FolkWorld #66 07/2018
© Walkin' T:-)M

Tradition in Transition

Greece

Greek folk fusion band Loxandra is rooted in the urban musical tradition of the Greek people of Constantinople (Istanbul) and Smyrna (Izmir), other traditional music from Greece, the Balkans and the Middle East, and recently embracing modern musical styles such as Jazz, Swing and Latin. Founding member and bass player Loukas Metaxas talks about Loxandra's new album "In Transition," being released in April 2018 by Swiss indie label Dalit Music.

I understand that the Loxandra ensemble started out in Thessaloniki way back in 1997. How did it all came to happen?

Loxandra

Loxandra are: Nikos Aggoussis (clarinet), Foibos Apostolidis (percussion), Makis Baklatzis (violin), Ria Ellinidou (vocals), Thanassis Koulentianos (qanun), Loukas Metaxas (bass), Dimitris Panagoulias (percussion), Kyriakos Tapakis (oud).

Artist Video Loxandra @ FROG

www.loxandra.gr

Loukas Metaxas: Loxandra Ensemble started out as a quintet back in 1997 playing music of the taverns (called “Meyhane” in Turkey, “Café Aman” in Greece) mostly from the multicultural Istanbul, Smyrna and urban centers of Greece from the 19th century until around 1930, with the style and instruments of the old generation of musicians back then. Between 2003 and 2006 the band regrouped to become a sextet and expanded its repertoire (to include many tunes and styles of the Eastern Mediterranean, the Balkans and music from regions of the Caucasus). Loxandra Ensemble regrouped once again from 2012 to 2014 to become an octet, with almost no limitation to the repertoire, music style or orchestration. The motivation to found the band from the start, along with the periods of regrouping it, was, is and always will be: to play music that we love in a way that we find interesting!

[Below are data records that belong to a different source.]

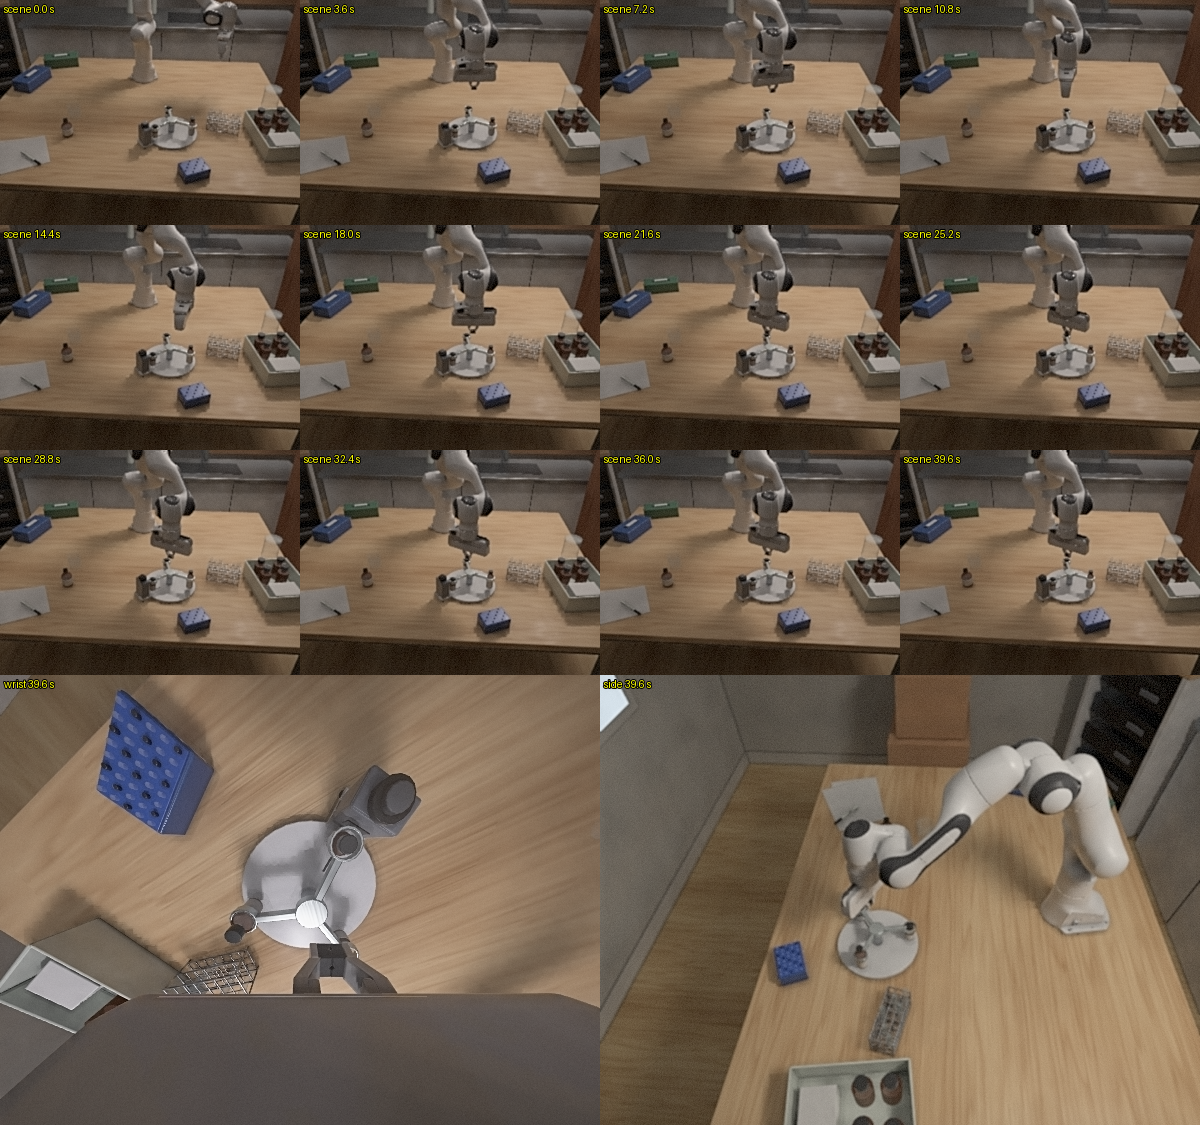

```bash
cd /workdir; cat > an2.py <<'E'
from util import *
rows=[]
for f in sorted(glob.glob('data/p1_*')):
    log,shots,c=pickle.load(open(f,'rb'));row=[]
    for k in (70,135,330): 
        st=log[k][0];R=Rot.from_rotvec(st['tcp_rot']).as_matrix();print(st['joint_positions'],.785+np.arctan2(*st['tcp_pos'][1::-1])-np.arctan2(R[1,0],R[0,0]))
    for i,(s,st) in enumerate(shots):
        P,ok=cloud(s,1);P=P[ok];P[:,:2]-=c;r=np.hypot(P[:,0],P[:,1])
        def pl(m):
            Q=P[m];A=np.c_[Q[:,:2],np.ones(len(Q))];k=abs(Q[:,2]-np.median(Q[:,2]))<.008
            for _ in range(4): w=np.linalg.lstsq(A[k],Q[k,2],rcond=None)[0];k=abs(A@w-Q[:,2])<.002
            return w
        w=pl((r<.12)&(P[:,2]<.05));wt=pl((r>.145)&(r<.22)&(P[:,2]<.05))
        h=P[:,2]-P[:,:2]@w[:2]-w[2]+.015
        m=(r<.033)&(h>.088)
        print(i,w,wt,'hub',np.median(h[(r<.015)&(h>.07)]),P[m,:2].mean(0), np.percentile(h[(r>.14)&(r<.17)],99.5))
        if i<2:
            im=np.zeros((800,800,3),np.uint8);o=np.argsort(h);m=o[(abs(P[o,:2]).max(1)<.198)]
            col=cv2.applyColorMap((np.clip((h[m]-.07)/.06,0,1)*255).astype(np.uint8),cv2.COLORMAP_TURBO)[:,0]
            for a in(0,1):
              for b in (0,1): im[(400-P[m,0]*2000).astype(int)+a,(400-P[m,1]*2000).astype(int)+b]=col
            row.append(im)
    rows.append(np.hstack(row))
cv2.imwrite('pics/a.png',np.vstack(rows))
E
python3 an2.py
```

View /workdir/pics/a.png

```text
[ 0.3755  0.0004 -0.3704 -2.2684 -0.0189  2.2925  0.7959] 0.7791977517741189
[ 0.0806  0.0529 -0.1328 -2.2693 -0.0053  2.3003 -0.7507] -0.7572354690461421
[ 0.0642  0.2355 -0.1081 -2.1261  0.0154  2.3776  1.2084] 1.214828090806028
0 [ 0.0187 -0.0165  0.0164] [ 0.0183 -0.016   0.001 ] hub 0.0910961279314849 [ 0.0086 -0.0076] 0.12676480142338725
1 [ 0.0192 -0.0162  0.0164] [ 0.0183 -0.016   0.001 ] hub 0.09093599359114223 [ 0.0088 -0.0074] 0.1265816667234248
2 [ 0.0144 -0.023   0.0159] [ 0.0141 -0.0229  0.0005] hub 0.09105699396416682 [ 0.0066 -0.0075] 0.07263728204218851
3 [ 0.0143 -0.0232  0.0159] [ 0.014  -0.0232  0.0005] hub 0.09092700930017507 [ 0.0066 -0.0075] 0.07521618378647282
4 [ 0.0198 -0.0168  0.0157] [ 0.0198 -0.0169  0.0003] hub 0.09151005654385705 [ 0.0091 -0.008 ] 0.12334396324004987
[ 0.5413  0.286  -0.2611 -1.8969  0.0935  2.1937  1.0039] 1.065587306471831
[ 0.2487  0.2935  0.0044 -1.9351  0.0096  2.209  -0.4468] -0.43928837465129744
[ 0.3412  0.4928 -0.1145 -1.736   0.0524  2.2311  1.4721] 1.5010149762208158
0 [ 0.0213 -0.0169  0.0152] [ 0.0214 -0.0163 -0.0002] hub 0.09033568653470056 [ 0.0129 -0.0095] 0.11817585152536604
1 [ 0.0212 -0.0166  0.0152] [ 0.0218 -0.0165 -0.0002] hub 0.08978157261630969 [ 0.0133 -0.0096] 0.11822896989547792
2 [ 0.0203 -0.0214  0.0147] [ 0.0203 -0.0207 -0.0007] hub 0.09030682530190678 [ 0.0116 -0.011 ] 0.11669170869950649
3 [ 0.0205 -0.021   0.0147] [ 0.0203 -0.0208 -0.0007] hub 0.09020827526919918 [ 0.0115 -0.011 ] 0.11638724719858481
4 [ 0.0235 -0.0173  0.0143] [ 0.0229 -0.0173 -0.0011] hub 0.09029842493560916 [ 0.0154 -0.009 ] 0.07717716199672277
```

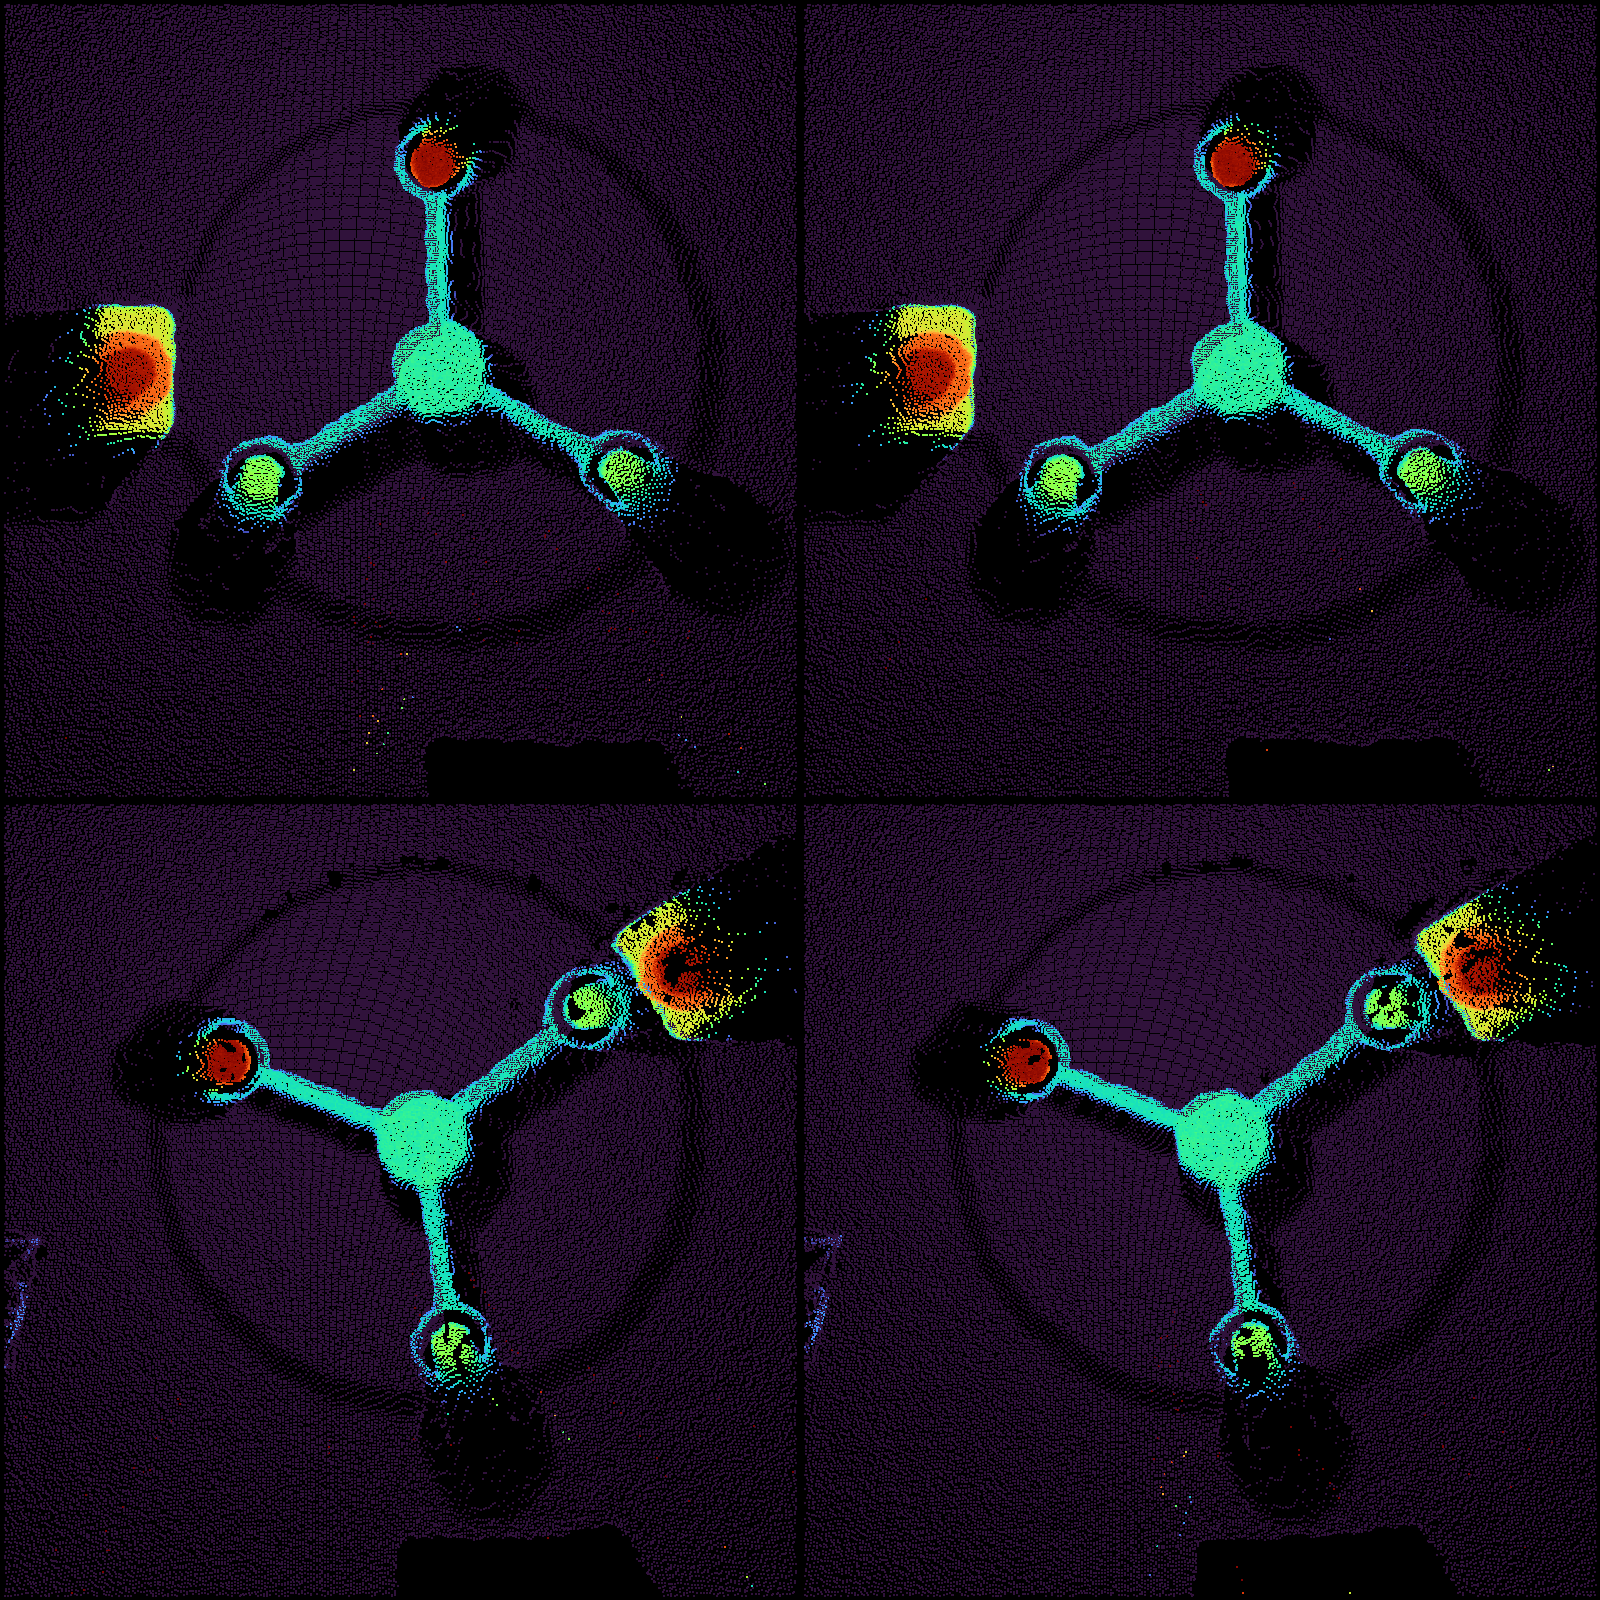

How would you describe Loxandra's particular musical philosophy in the context of Greek music in general?

If I had to put a "tag" on what we do, considering the reviews we had until now, I would say we play “experimental world fusion music”, but sincerely not as an “end in itself”. As we have mentioned at the note contained in our debut CD: "Faced with the aesthetic confusion and exaggeration that every day we experience (for example “touristic folk” Greek music), we capture and juxtapose pieces of “sound-sentimental” content, in accordance with our own experiences, perceptions, choices and possibilities."

What were your personal inspirations then?

Oh, I love all kinds of music! I cannot think of any music style or gender that cannot find something I like… According to music creation, my inspiration comes more from the musicians I work with and music orientation of each project I am composing for, but I guess my ideas of new covers and arrangements of older music are influenced also from what I have been listening, studying or/and playing until now: from the early rembetiko and the music of the Greeks of Istanbul and Minor Asia to the traditions of the Easter Mediterranean up to Afghanistan, from J.S. Bach to Nikos Skalkottas and Jani Christou, from Haydar Tatlıyay and Tatyos Efendi to Duke Ellington and Miles Davis, from Jamaican ska reggae to Balkan Punk…

So please tell us a little bit about the Loxandra ensemble!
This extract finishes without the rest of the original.